March certainly rolled in like a lion across the Ozarks with high winds, hail and thunderstorms, but I hope the month will, as the old saying goes, go out like a lamb.
I have reached the age when talking about the weather is the norm. I have caught myself saying phrases such as: “Sure is dry, ain’t it?” and “Do ya think we’ll get any of that rain the weather man is was talking about?” Or, my all-time favorite, “Hot enough for ya?”
I’m also guilty of recalling weather events, such as floods, droughts, heavy snows and ice storms for the younger generations. I don’t know how or when this crept up on me, but it’s happened.
My favorite stories to share are of floods from the days I lived along the Missouri River. It took me a time or two to understand why state workers had snow plows on the front of their big trucks in April and May. For folks up that way, using snow plows to clear miles and miles of roads covered in several feet of mud and debris wasn’t a new sight, but it was for a Southwest Missouri native.
Because of flooding conditions one rainy day, I had to take the “long way” to the nearby community of Wellington in Lafayette County, Mo., to deliver newspapers to a small gas station/coffee shop (the only one in town with a population of about 800) where the old farmers hung out. When I arrived, the water from a small, normally calm subsidiary of the Mighty Mo had taken up most of the parking lot and was creeping up on the store’s two gas pumps, but the business was still full of its normal morning crowd. I walked in to make my delivery, thinking I needed to get out of there ASAP, but no one inside seemed to be all that concerned.
“Y’all know the river is coming up, right?” I said to the men gathered in the booths.

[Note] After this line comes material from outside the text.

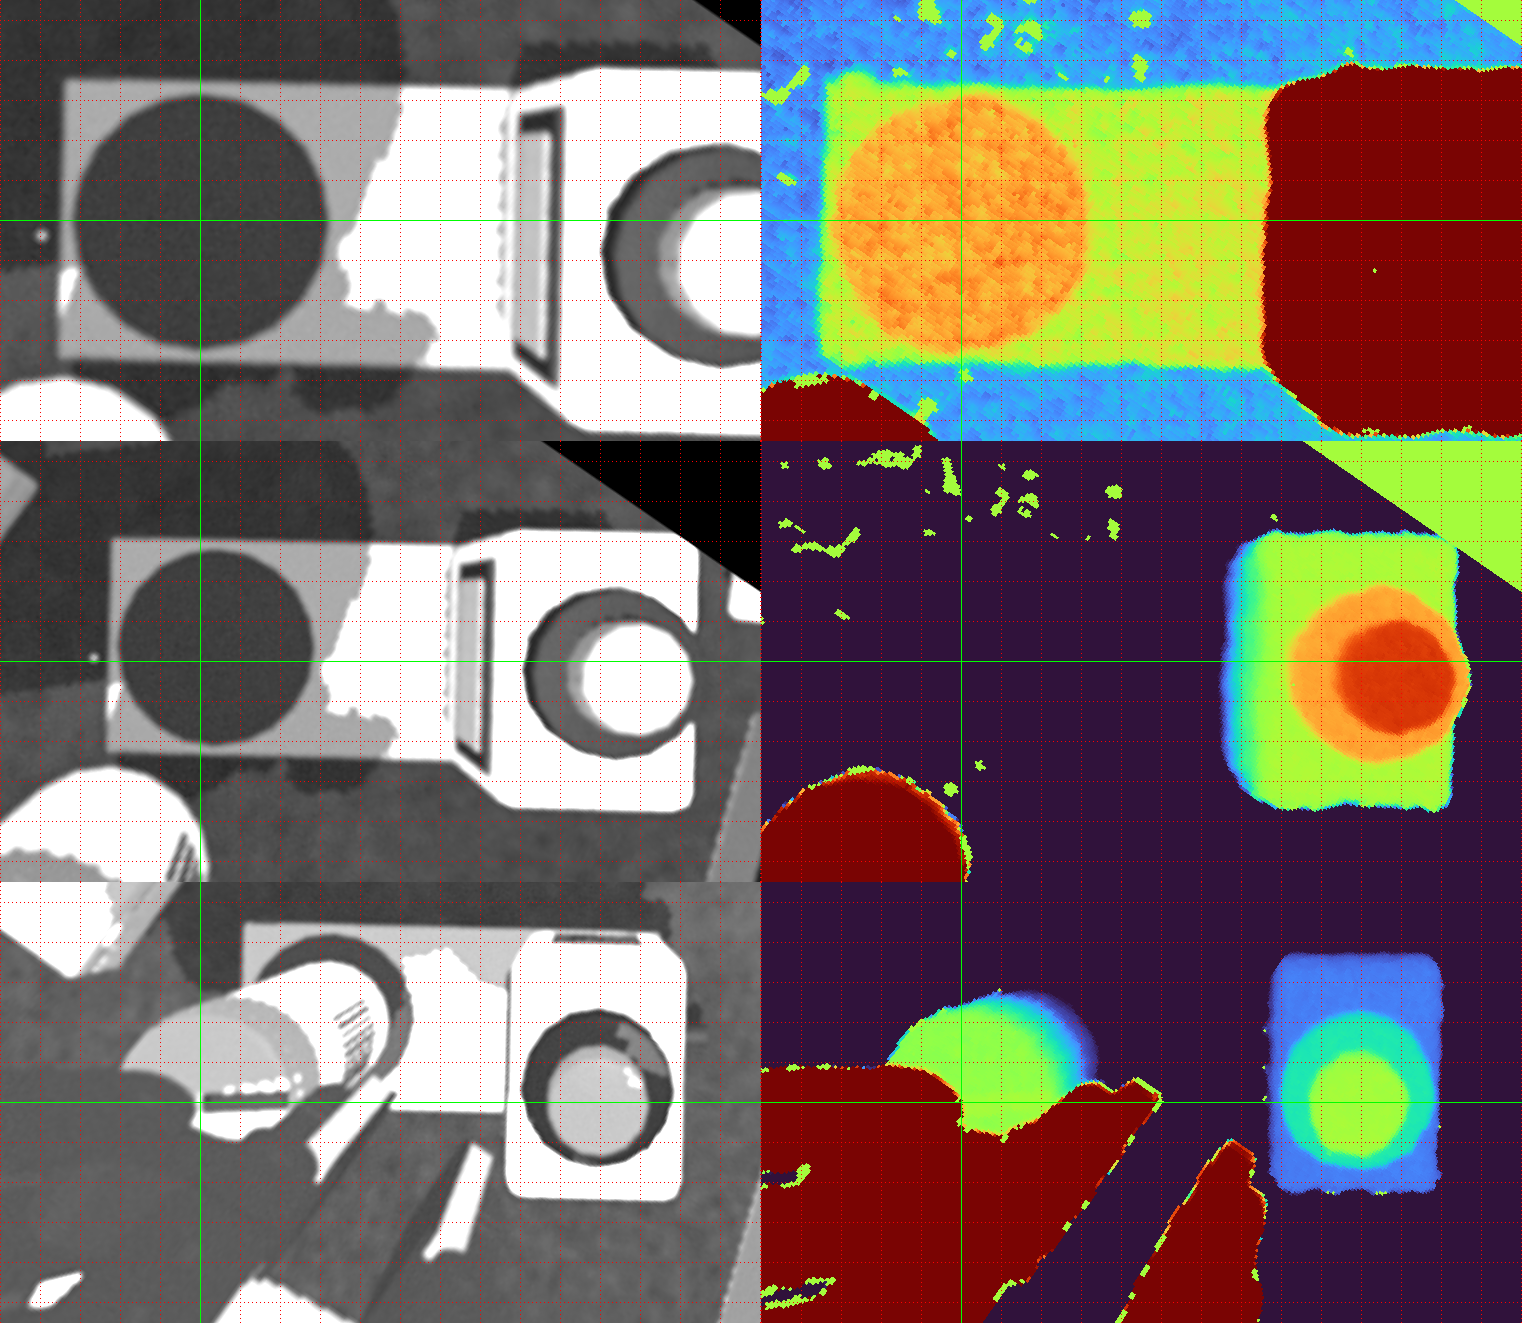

“Oh, that ain’t nothin’. This store was completely under water in ’93 and in ’51…” one of the men responded as the others sipped their coffee and began reminiscing about the floods, droughts and other natural disasters they had endured.
The weather is a big deal for farmers and livestock producers in the Ozarks, and it’s seldom 100 percent predictable. Mother Nature has not disappointed recently with 80-degree days, followed by snow and sleet.
With our mild, dry winter months coming to an end and spring upon us, I wonder what the next six months has instore. Will it be hot and dry, forcing cattle producers to sell off calves earlier than they wanted to and cull their cows a little harder? How will those moves impact already low cattle prices? We just don’t know what spring will bring.
Novelist Amelia Barr wrote: “It is only in sorrow bad weather masters us; in joy we face the storm and defy it.”
No matter what Mother Nature has in store for us in the coming months, we have to keep a positive outlook for our family farms and continue to defy the odds stacked against production agriculture.
The older men at that gas station weren’t worried about the water that was about to creep through the door. They had seen it before and figured it wouldn’t be the last time, so they didn’t see any reason to give up their morning coffee and conversation. Yes, chances are some of their crop land was damaged, their top soil was washed down river and there would be who knows how much trash and debris in their fields, but in their wisdom they knew there wasn’t anything they could do to stop the rain or the floods.
So, as we roll into spring in the Ozarks, let’s be optimistic that April showers bring May flowers – and green pastures.